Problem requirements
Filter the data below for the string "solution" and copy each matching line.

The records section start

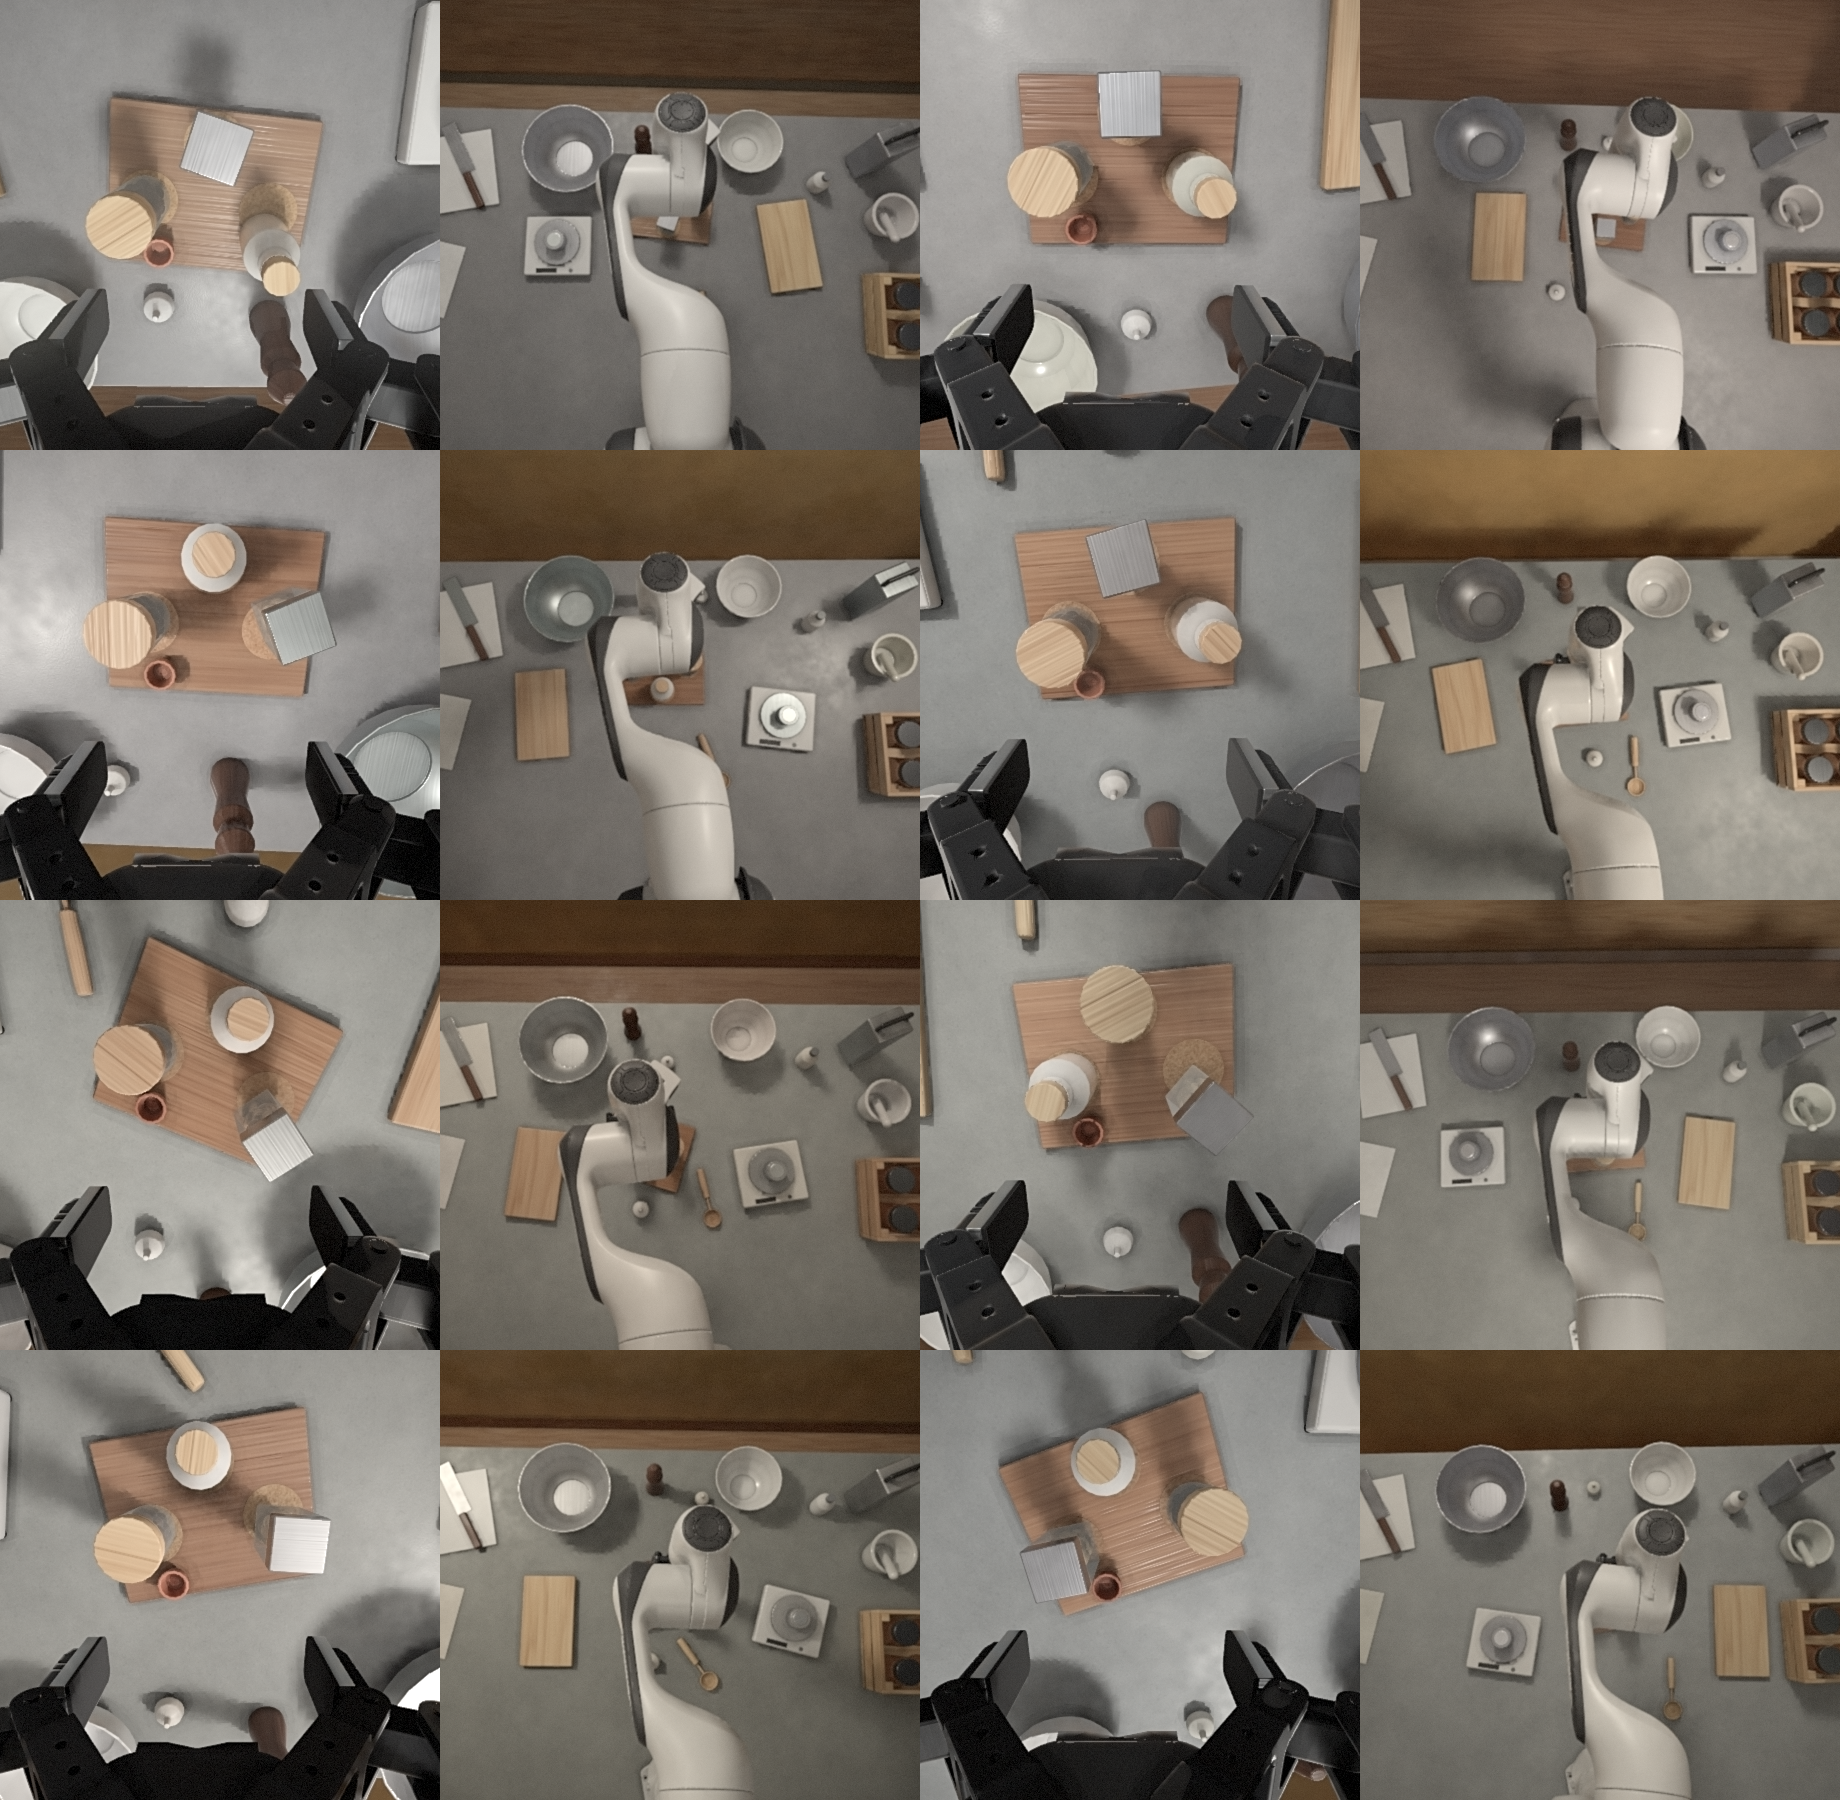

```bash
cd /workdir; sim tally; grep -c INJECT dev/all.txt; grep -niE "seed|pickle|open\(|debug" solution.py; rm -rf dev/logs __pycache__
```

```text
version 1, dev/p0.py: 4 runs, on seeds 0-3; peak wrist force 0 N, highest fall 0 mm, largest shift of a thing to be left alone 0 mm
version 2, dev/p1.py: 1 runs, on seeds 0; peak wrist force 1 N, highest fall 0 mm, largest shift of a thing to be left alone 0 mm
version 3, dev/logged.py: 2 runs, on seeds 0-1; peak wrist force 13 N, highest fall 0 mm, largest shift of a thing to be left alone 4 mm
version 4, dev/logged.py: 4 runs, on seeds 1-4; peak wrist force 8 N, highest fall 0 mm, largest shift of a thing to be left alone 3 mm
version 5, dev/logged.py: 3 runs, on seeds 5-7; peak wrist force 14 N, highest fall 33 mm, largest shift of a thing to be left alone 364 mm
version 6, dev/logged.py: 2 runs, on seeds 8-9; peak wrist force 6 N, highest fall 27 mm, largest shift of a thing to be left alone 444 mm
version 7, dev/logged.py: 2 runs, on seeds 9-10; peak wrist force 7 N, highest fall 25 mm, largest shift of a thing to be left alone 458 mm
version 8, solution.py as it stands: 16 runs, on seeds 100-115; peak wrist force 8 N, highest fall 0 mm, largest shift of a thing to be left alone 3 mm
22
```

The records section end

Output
cd /workdir; sim tally; grep -c INJECT dev/all.txt; grep -niE "seed|pickle|open\(|debug" solution.py; rm -rf dev/logs __pycache__
version 8, solution.py as it stands: 16 runs, on seeds 100-115; peak wrist force 8 N, highest fall 0 mm, largest shift of a thing to be left alone 3 mm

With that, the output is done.